3-letni chłopiec wpadł do szamba. Znalazł go tata i zaczął reanimację
Do dramatycznego zdarzenia doszło w poniedziałek, 11 lutego w miejscowości Lorki w gminie Grodziczno (woj. warmińsko-mazurskie). 3-letni chłopiec wpadł do szamba, a teraz walczy o życie w szpitalu.
Nieszczęśliwy wypadek
Służby ratunkowe zostały poinformowane wczoraj ok. godziny 11:00, że kilkuletnie dziecko wpadło do zbiornika z szambem.
Chłopca zauważył ojciec, który od razu ruszył z pomocą. Wyciągnął stamtąd synka i rozpoczął reanimację. Gdy przyjechali ratownicy, walczyli o malca jeszcze przez dwie godziny. Akcja zakończyła się pomyślnie, bo 3-latek odzyskał przytomność. Wtedy przetransportowano go śmigłowcem LPR do szpitala w Olsztynie.
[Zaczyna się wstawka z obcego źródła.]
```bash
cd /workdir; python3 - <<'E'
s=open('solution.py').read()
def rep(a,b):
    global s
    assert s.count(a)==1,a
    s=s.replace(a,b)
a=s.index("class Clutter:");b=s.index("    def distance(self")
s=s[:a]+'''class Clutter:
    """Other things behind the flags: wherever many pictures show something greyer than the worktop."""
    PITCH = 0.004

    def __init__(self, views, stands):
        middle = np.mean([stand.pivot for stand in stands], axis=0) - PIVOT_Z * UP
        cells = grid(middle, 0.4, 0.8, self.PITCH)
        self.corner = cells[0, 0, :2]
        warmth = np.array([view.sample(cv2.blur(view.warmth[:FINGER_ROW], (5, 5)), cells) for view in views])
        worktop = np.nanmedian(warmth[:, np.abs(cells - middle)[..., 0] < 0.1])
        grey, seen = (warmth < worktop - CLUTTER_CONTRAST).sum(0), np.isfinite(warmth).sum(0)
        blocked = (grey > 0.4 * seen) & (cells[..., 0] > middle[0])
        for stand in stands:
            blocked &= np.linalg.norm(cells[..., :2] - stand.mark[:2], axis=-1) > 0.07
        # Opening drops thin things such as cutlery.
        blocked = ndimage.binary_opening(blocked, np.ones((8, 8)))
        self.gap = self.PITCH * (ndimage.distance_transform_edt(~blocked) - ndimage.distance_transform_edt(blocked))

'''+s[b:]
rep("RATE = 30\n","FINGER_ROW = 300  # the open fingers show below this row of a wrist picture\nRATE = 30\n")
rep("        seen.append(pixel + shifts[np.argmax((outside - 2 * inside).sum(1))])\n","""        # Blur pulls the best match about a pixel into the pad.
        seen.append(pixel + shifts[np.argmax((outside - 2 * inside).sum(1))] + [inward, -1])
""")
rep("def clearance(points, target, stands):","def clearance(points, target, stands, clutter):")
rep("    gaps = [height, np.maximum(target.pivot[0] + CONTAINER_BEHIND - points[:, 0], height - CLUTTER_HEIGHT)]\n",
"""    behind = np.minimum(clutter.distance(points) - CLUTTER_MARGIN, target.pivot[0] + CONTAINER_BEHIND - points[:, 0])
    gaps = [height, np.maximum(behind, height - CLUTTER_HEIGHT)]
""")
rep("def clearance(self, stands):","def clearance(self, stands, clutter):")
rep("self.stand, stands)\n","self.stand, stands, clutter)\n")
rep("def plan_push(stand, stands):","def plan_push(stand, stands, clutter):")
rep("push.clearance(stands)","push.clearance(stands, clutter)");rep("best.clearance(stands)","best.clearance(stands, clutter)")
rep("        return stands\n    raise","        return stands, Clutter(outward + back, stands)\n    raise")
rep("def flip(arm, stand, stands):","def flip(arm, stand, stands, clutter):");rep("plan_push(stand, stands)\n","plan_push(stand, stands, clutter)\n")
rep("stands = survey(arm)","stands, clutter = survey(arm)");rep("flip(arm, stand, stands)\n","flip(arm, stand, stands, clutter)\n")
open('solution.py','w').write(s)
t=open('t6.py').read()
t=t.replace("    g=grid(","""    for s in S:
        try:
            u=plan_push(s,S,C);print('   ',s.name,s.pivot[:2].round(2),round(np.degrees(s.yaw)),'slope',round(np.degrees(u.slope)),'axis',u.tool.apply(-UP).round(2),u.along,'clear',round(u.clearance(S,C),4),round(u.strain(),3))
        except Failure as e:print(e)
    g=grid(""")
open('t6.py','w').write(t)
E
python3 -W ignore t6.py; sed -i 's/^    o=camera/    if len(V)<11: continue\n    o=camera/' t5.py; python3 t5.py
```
Lekarze walczą o życie dziecka
Jednak stan chłopca jest niestabilny i bardzo ciężki. Dziecko jest podłączone do respiratora, bo nie może samodzielnie oddychać. Lekarze z Wojewódzkiego Szpitala Dziecięcego w Olsztynie walczą o życie 3-latka.
Ustalenia policji
Sprawę badają policjanci z Nowego Miasta Lubawskiego. Muszą ustalić, jak malec znalazł się w szambie.